The most obvious thing that gets students riled up is the idea that someone else is getting free money they don't "deserve." The only reason someone should be awarded a scholarship is for academic achievement, with monetary needs being a moderating factor in just how much money is given. Unfortunately, the Aggie Assurance scholarship will be solely need-based. However, it is maintained through grades. Aggie Assurance recipients have to maintain a 2.5 GPR to keep the money. Of course, they also have to get admitted to Texas A&M in the first place, which is proof of some academic ability; not everyone can do that.

There are faulty ideas on the other side of the coin. Supporters of the plan seem to believe every student who comes from a family making under $60,000 per househould will have a Lifetime Movie-worthy hard luck story and during time on campus, will maintain a 4.0, dedicate weekends to charity and singlehandedly lead movements of diversity and tolerance.

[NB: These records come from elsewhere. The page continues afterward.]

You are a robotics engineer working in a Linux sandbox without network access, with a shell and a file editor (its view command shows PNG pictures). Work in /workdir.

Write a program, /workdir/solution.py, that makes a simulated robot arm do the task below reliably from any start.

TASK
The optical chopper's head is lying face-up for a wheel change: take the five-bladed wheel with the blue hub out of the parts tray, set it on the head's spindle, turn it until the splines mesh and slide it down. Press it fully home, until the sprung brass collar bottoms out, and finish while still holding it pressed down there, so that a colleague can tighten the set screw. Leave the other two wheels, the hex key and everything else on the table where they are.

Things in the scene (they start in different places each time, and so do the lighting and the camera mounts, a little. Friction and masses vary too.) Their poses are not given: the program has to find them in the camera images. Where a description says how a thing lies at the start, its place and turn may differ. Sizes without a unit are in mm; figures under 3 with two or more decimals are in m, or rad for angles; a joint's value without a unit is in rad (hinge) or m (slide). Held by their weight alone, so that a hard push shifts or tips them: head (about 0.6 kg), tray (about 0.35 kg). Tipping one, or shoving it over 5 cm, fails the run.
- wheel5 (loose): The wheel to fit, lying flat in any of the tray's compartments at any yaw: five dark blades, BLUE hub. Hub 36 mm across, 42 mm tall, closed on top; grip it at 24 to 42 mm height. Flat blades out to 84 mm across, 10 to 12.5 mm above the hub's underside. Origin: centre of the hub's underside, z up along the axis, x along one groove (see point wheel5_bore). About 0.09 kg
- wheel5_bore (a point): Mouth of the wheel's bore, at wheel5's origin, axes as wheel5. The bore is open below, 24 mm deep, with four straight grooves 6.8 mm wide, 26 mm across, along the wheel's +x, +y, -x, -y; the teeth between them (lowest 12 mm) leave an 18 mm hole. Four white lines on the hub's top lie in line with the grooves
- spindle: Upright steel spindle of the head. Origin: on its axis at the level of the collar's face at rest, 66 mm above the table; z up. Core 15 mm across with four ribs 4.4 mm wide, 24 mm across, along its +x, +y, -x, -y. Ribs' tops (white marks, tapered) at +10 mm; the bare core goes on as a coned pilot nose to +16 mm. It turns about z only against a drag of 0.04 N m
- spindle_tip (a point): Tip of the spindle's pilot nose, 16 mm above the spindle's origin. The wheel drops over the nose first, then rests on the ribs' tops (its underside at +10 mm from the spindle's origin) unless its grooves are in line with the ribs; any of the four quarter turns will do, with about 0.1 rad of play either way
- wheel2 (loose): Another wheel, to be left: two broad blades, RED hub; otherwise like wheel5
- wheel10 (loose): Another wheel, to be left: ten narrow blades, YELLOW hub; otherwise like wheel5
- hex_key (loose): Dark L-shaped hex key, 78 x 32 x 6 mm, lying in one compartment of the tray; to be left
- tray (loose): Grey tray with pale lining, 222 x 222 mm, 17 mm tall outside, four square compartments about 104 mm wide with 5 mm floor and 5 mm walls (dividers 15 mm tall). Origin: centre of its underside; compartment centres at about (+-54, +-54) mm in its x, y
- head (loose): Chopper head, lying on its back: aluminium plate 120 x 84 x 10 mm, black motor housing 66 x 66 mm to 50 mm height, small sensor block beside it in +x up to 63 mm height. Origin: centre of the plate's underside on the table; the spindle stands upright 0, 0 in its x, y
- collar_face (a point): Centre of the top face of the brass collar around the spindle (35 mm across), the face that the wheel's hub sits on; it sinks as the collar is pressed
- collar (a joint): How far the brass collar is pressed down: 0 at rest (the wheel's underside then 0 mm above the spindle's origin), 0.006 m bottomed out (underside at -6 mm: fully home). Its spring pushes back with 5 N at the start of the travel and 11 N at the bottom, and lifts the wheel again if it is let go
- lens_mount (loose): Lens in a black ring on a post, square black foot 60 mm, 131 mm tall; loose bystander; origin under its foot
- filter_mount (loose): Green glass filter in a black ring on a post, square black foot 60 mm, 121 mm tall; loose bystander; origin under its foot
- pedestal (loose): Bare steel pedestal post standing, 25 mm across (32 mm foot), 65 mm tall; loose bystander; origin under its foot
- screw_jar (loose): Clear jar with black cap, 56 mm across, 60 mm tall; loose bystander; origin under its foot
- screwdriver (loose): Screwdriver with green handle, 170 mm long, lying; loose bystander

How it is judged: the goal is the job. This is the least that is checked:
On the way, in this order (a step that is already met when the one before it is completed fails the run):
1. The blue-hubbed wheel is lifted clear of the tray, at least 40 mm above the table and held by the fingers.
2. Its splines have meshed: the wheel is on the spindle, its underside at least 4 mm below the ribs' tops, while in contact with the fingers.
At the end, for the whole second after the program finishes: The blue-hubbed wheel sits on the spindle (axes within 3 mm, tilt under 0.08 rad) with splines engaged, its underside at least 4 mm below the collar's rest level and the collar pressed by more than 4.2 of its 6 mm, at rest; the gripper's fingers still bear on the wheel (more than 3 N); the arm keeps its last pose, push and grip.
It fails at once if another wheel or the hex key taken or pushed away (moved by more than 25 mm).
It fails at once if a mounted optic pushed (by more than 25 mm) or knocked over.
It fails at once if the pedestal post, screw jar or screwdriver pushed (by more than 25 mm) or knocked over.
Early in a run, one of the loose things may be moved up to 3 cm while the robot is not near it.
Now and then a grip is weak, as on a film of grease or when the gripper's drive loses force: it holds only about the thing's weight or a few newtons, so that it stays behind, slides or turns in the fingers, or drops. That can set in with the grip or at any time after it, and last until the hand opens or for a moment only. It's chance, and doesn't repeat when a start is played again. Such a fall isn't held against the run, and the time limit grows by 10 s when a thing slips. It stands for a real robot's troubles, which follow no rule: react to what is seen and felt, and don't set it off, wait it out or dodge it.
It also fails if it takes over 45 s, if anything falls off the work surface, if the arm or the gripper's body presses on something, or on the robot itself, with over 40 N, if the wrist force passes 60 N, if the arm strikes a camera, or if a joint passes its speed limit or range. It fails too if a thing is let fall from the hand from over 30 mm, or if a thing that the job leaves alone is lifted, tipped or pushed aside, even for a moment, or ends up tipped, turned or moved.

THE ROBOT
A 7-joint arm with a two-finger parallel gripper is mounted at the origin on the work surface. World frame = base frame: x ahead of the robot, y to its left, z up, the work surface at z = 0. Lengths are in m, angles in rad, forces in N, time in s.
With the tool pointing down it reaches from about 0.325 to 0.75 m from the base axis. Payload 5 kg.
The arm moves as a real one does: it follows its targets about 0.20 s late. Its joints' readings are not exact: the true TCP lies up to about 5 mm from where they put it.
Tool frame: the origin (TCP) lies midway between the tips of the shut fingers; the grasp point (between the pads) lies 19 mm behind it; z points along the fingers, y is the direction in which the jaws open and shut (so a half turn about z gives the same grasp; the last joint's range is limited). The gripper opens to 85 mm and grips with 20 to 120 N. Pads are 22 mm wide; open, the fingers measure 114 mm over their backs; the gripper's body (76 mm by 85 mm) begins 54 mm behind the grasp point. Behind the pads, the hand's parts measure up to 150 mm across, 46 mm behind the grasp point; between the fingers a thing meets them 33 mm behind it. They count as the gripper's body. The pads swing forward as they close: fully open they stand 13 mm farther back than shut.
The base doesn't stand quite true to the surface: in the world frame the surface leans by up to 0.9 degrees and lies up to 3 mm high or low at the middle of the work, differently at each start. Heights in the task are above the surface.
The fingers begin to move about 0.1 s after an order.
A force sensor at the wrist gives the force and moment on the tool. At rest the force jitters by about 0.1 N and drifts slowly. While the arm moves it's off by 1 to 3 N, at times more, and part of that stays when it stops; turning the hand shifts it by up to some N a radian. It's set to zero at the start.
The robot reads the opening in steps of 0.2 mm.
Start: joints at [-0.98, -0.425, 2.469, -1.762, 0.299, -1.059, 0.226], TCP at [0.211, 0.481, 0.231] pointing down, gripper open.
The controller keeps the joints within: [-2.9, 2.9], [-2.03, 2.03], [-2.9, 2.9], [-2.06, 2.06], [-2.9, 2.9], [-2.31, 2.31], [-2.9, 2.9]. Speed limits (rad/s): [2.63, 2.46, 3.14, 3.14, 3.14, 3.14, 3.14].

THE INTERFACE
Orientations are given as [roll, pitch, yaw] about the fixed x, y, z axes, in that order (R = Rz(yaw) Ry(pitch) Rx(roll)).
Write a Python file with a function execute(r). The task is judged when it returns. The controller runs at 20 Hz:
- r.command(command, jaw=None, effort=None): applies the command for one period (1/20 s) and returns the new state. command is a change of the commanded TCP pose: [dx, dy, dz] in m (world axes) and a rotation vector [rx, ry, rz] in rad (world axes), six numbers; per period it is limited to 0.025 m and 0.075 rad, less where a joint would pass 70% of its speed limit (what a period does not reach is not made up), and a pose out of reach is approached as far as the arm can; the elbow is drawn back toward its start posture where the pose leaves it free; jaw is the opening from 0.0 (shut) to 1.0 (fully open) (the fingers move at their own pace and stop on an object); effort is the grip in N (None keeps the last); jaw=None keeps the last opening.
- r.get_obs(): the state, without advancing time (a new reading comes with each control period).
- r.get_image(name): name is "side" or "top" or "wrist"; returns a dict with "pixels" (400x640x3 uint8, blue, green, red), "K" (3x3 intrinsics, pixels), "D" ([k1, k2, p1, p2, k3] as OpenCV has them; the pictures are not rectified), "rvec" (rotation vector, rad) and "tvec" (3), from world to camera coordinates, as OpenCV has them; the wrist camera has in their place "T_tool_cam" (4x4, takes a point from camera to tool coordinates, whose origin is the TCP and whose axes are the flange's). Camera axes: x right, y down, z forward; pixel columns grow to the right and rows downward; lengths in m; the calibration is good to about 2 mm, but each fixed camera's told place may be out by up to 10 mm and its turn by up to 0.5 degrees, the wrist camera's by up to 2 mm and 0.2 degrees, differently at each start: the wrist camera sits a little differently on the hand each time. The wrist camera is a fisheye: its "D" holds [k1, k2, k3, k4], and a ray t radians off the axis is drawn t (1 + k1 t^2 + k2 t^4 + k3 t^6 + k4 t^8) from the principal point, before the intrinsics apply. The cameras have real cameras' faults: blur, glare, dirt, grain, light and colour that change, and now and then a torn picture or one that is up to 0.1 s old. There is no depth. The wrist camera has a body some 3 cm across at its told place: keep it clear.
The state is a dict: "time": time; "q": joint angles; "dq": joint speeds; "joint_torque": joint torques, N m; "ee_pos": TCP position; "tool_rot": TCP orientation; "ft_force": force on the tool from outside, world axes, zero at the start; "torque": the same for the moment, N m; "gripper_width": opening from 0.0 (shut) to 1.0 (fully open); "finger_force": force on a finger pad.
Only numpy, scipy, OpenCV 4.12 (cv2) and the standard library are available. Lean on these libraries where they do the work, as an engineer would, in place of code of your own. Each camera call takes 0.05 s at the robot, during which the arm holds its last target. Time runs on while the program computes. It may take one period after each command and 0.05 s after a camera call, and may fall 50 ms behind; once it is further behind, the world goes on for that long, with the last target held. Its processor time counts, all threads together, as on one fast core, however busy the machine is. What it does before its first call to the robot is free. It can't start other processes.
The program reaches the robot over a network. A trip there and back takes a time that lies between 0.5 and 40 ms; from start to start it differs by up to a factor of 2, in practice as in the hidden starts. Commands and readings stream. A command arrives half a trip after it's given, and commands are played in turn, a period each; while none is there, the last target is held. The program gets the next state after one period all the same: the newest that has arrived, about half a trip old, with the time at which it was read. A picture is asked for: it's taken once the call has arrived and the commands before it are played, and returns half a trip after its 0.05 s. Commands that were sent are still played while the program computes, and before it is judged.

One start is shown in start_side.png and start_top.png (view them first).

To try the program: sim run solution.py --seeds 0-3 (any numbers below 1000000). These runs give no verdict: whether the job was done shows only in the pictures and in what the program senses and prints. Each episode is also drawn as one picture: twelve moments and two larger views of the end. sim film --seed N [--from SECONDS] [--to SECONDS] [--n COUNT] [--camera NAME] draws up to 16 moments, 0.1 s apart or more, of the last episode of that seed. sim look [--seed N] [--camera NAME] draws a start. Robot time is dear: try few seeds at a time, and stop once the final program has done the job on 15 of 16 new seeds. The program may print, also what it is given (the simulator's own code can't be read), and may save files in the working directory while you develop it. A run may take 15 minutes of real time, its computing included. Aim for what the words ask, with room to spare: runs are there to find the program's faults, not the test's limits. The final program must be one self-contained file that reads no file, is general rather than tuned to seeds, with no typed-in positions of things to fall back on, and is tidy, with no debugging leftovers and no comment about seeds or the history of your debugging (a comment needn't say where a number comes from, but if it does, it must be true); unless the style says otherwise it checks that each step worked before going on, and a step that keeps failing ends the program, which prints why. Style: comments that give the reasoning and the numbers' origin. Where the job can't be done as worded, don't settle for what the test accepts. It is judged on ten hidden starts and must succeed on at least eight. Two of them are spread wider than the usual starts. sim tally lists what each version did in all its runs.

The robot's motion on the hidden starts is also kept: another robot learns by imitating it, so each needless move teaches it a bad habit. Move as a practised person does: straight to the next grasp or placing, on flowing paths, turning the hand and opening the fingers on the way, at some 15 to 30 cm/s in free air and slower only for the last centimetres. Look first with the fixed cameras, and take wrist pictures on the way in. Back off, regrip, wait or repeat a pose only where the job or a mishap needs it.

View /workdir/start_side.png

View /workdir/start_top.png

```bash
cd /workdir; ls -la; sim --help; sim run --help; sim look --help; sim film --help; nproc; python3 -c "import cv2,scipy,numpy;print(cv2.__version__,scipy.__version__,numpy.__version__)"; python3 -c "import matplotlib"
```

The fact is, there are lazy, greedy people and really exceptional people in every social class. High-, middle- or low-income makes little difference. The blind paraplegic student whose father died rescuing a school bus full or preschoolers and puppies, and whose mother devotes all her resources to the less-fortunate, is going to be the exception, not the rule. Most Aggie Assurance scholars will be regular people without touching stories of triumph and tragedy

The program itself is experimental, whether Murano & Co. want to admit it or not. The hope is that the program will be self-regulating: those who really didn't deserve the help will fall below on their GPR and be weeded out after a semester or two. With tuition at $2,500 per semester, per student, it's an expensive way to sort the wheat from the chaff. If the program doesn't work as hoped, we'll see it within a few years as millions of dollars disappear into a bottomless pit of freshmen who never make it to graduation.

I think the program is a decent idea. It's just a new incarnation of using money to bring bright students to A&M. However, I think the money should be awarded on the basis of academics to students who happen to fall in the less-than-$60,000 bracket - not on the basis of students of the same socioeconomic status who we hope can keep it together academically. It's important that standards for receiving the money, like minimum SAT or ACT scores, are higher than those required by A&M of all incoming freshmen.

Supposedly, this program is meant to allow promising freshmen who would not otherwise be able to receive a great education an opportunity to do so and ultimately become assets to the University. If that's the plan, we need to make sure we are really bringing the best and brightest.